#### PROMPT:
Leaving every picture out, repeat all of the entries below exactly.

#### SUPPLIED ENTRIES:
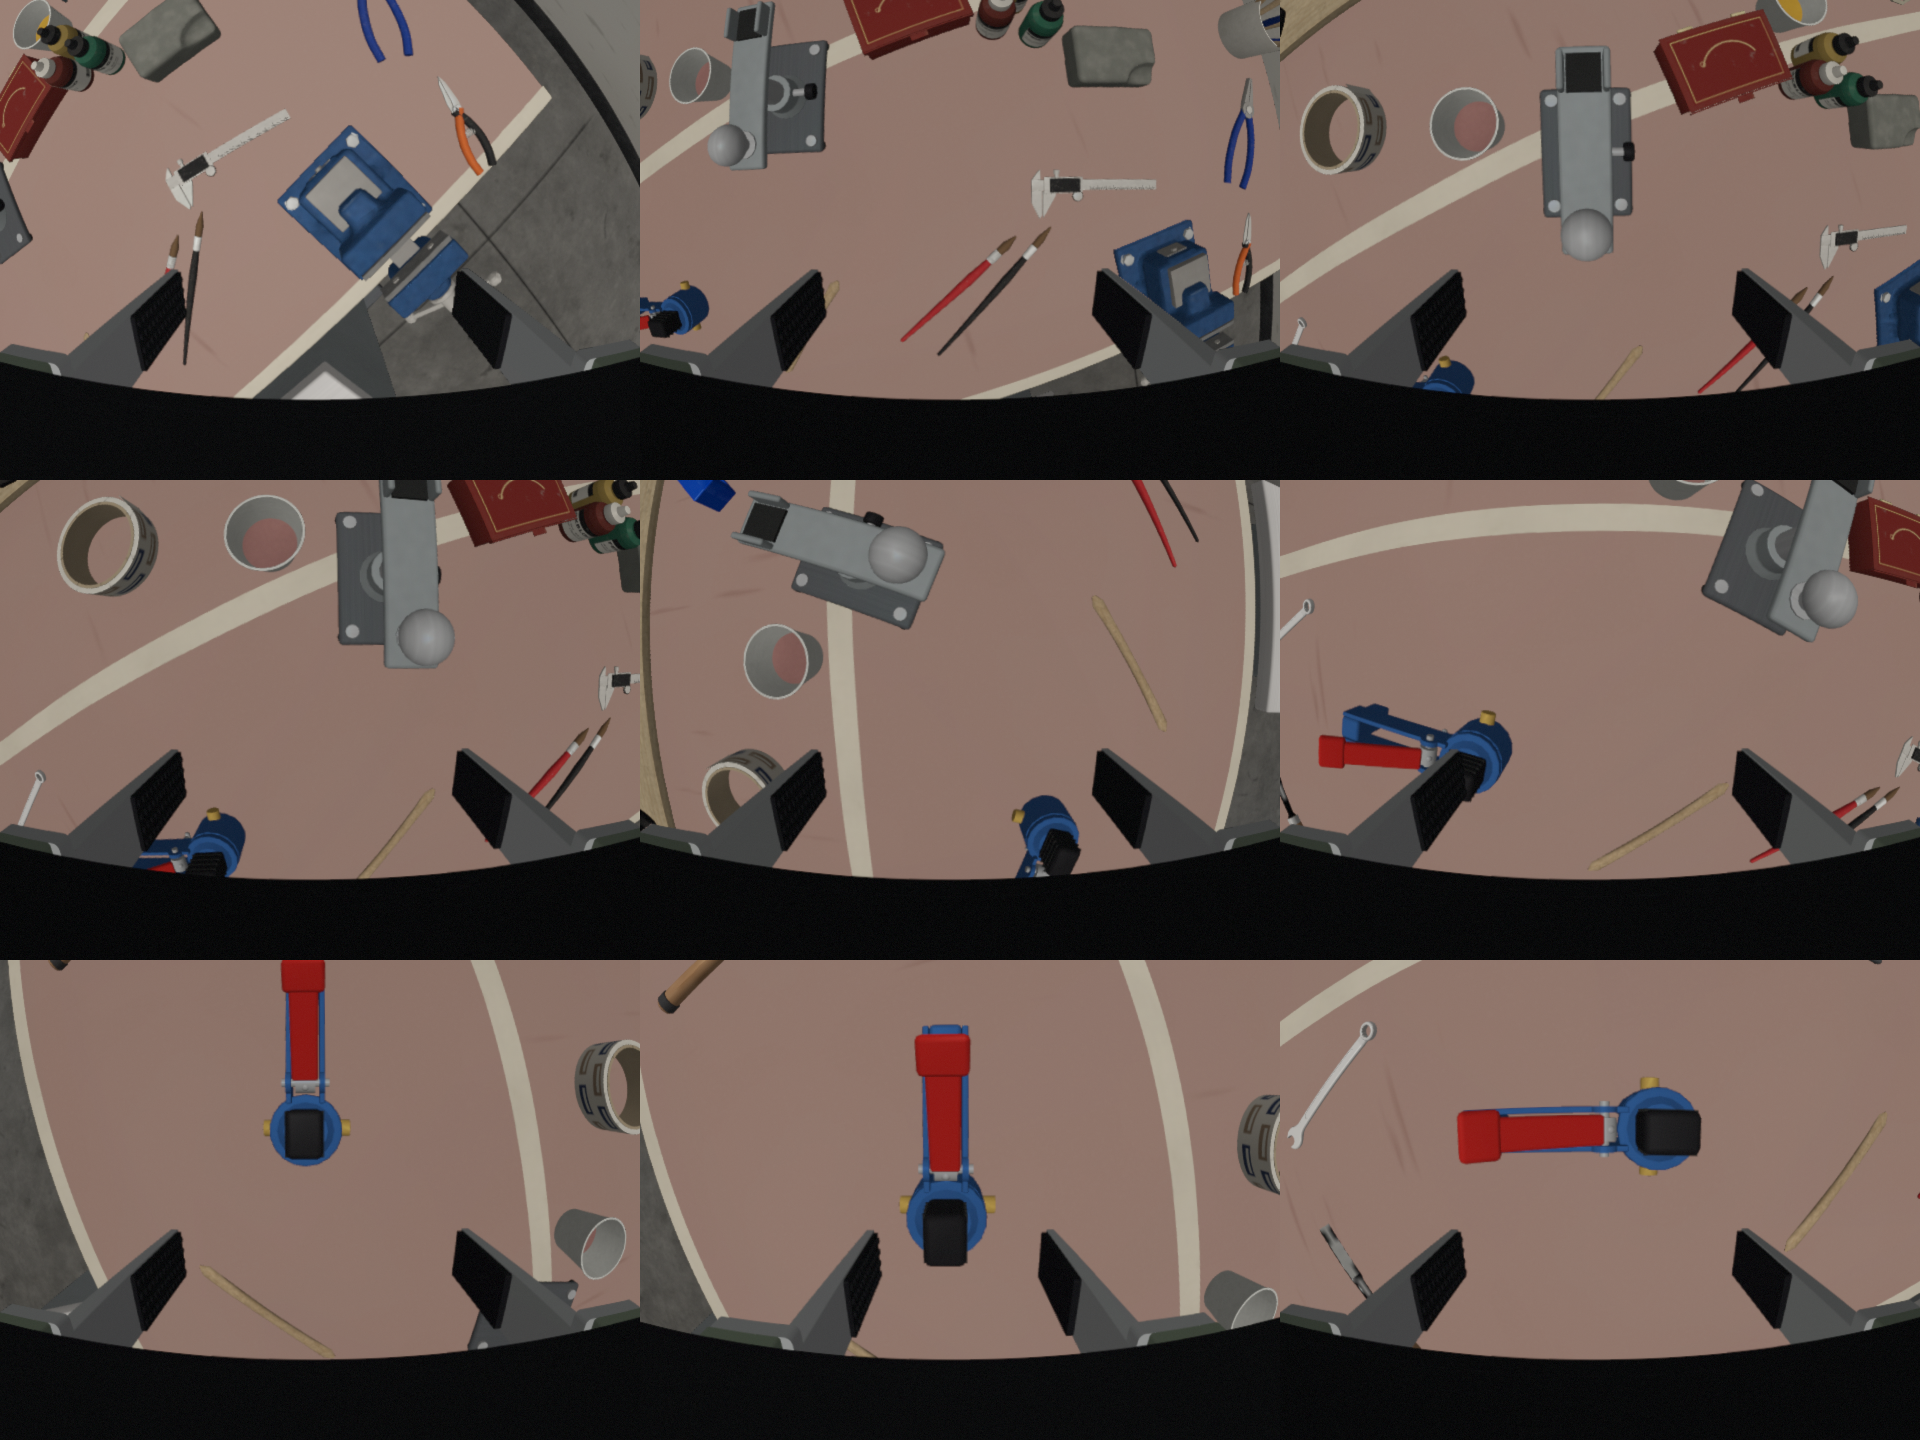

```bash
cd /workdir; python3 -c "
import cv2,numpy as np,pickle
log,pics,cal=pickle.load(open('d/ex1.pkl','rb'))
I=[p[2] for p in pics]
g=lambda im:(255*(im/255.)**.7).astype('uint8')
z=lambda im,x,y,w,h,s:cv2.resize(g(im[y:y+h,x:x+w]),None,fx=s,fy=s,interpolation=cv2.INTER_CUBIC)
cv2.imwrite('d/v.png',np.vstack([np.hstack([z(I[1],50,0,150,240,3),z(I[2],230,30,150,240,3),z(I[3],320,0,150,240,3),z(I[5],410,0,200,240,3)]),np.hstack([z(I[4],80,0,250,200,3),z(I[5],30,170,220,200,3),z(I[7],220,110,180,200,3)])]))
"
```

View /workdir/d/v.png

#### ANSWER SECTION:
```bash
cd /workdir; python3 -c "
import cv2,numpy as np,pickle
log,pics,cal=pickle.load(open('d/ex1.pkl','rb'))
I=[p[2] for p in pics]
g=lambda im:(255*(im/255.)**.7).astype('uint8')
z=lambda im,x,y,w,h,s:cv2.resize(g(im[y:y+h,x:x+w]),None,fx=s,fy=s,interpolation=cv2.INTER_CUBIC)
cv2.imwrite('d/v.png',np.vstack([np.hstack([z(I[1],50,0,150,240,3),z(I[2],230,30,150,240,3),z(I[3],320,0,150,240,3),z(I[5],410,0,200,240,3)]),np.hstack([z(I[4],80,0,250,200,3),z(I[5],30,170,220,200,3),z(I[7],220,110,180,200,3)])]))
"
```

View /workdir/d/v.png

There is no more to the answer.